Nel caso di specie, le anomalie caratteriali dell’imputato (che trovano radice nel suo sofferto vissuto), che sono state oggetto anche di accertamenti neuroscientifici (disciplina che sempre più si sta rivelando di ausilio per fare chiarezza sugli imperscrutabili meccanismi della volizione umana), hanno sì segnato negativamente la sua personalità ma non sono state ritenute idonee ad integrare né una malattia di mente, né anomalie di intensità tale da escludere né scemare grandemente la sua capacità di intendere e di volere.
Dunque, non hanno soddisfatto i criteri dettati dalla sentenza Raso 2005.
Ritenuto l’imputato capace di intendere e di volere, la Suprema Corte ha ritenuta priva di censure la doglianza da questi proposta circa la ritenuta sussistenza della circostanza aggravante della premeditazione, compiendo altresì una precisazione di rilievo in ordine alla compatibilità tra la stessa ed il dolo condizionato.
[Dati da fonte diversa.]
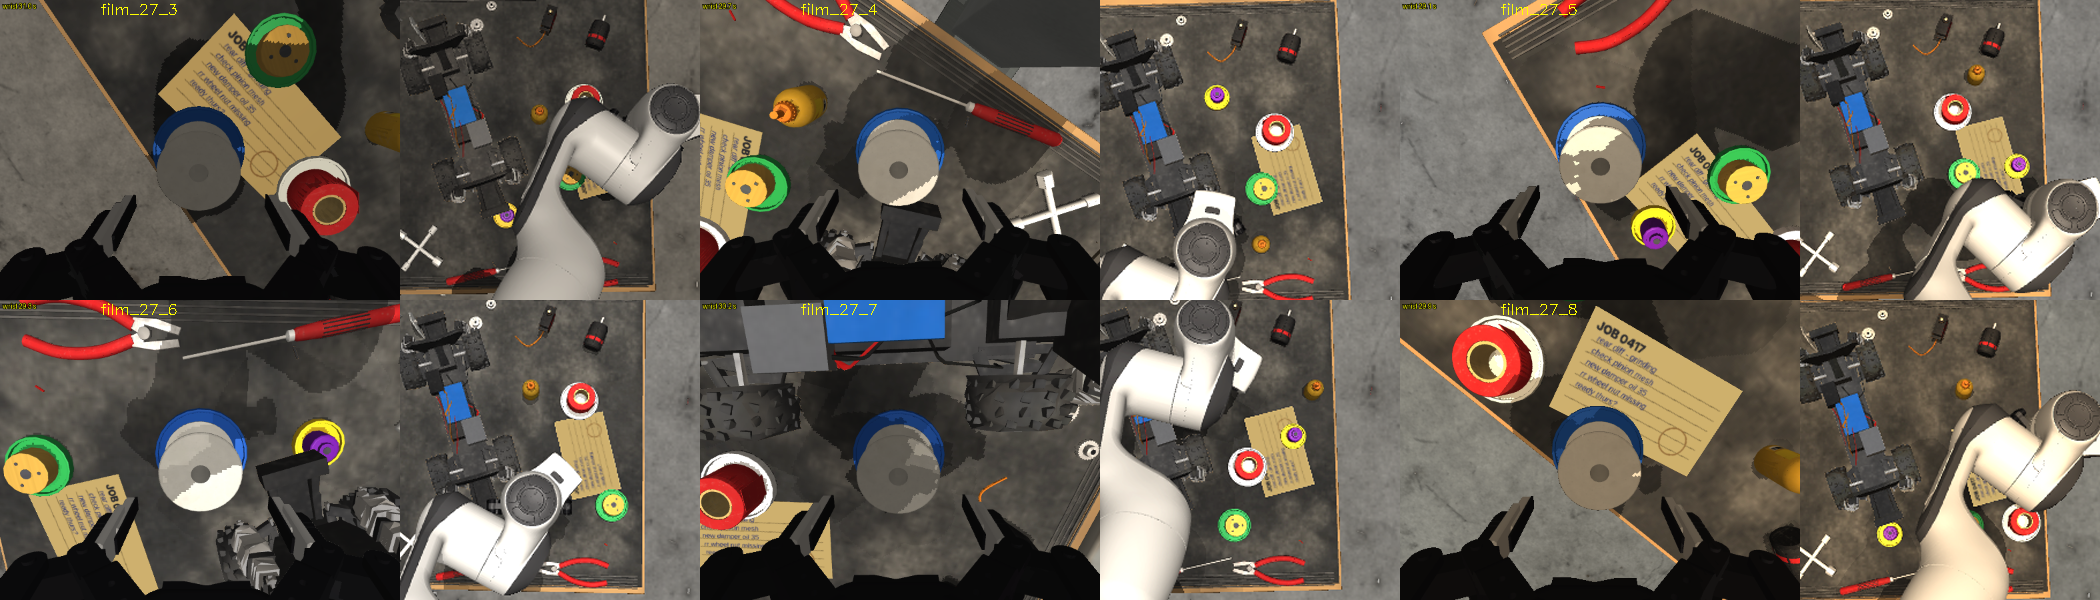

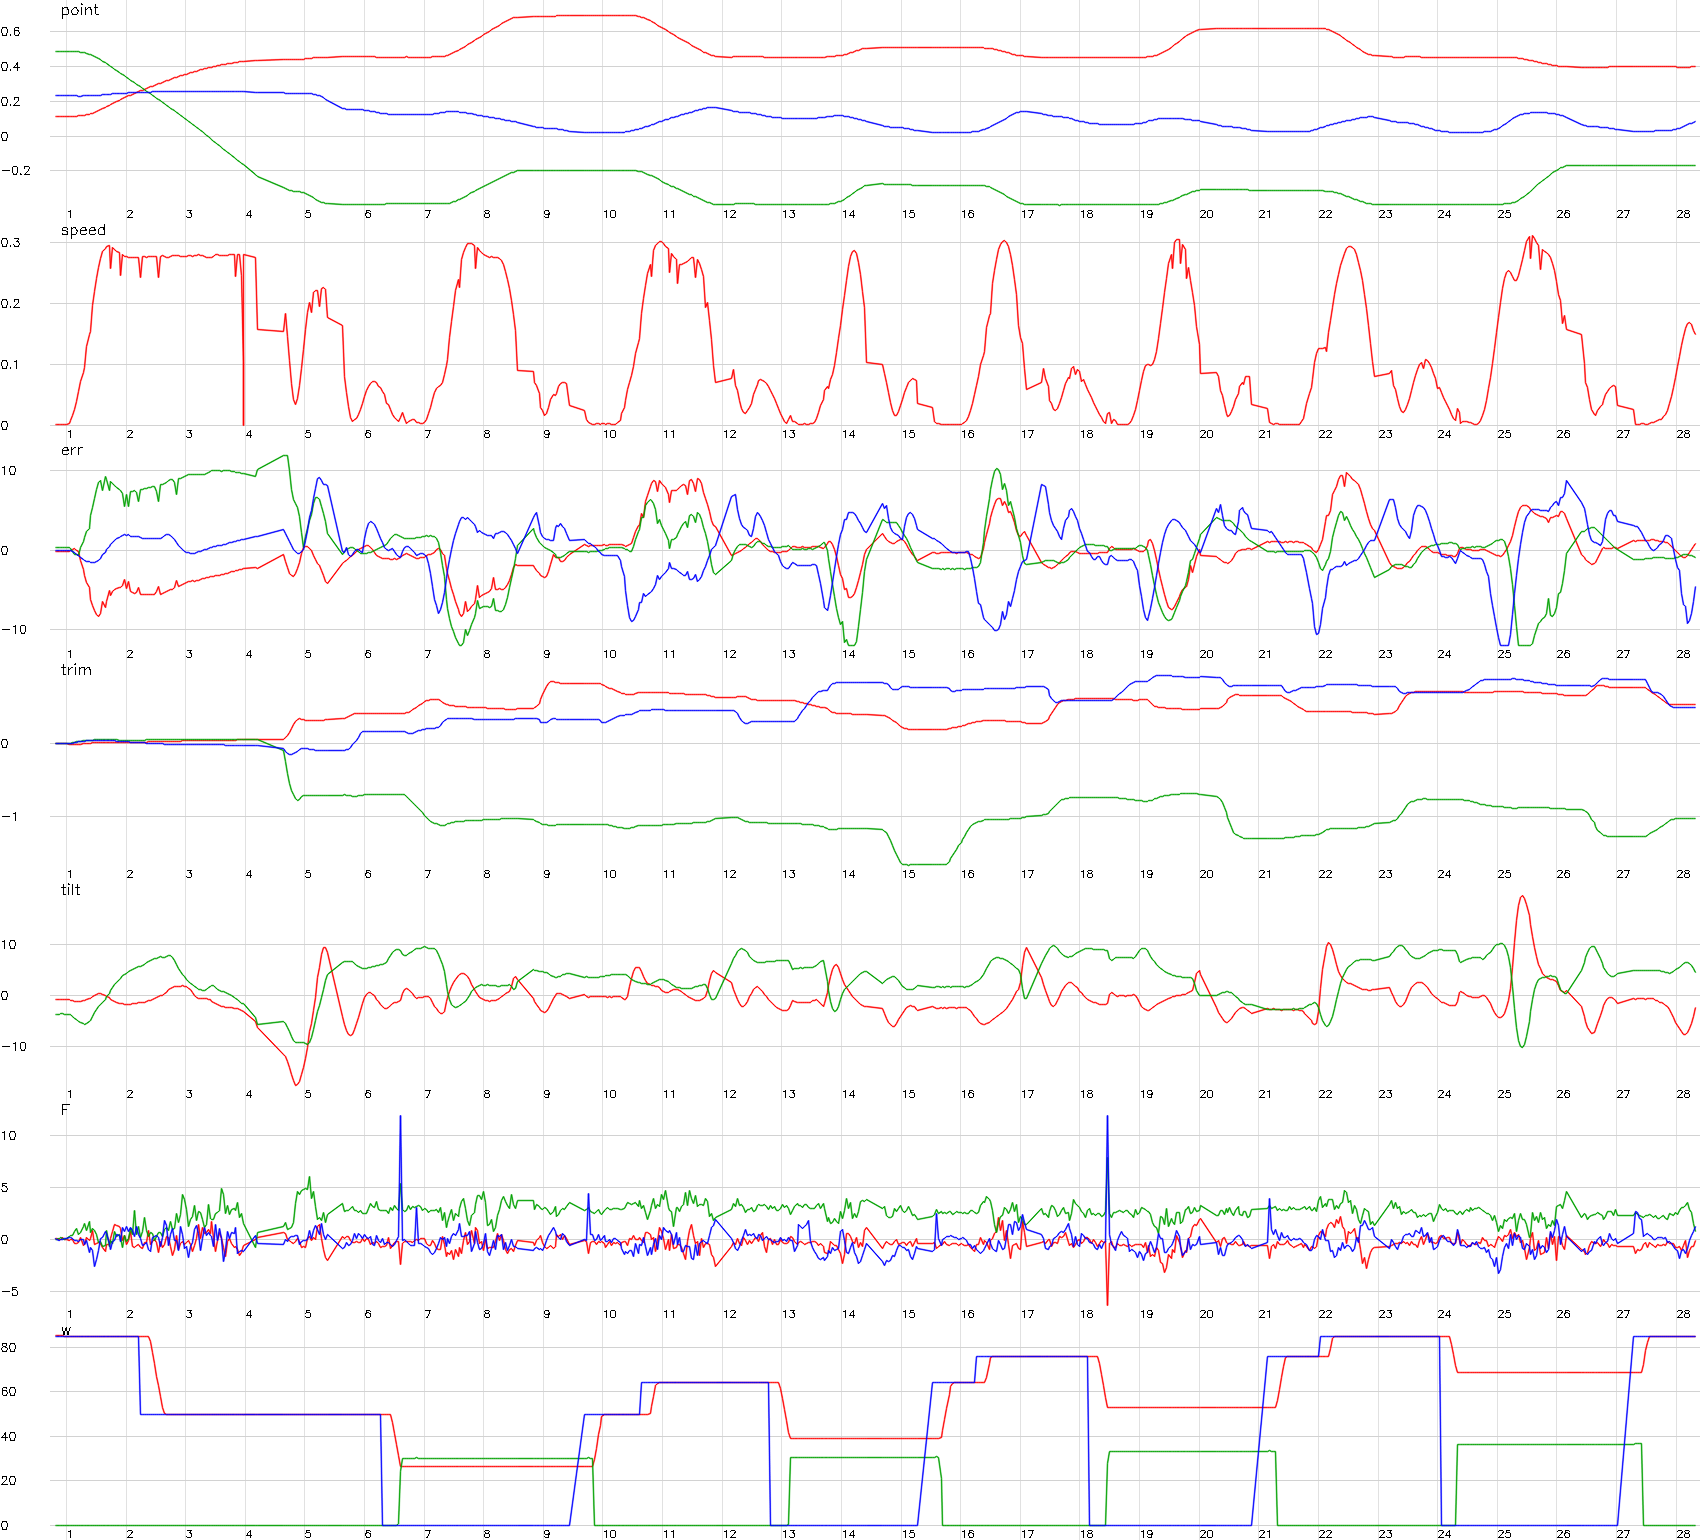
Nella specie, l’imputato aveva mentalmente condizionato il rifiuto a tornare insieme opposto dalla ex fidanzata come dirimente ai fini della sua uccisione. Sul punto la Corte di Cassazione ha ritenuto che non debbano essere confusi il condizionamento di un proposito omicida già maturato con l’occasionalità dell’insorgenza dello stesso, in quanto è ben possibile ritenere la premeditazione anche in costanza di un proposito omicida condizionato.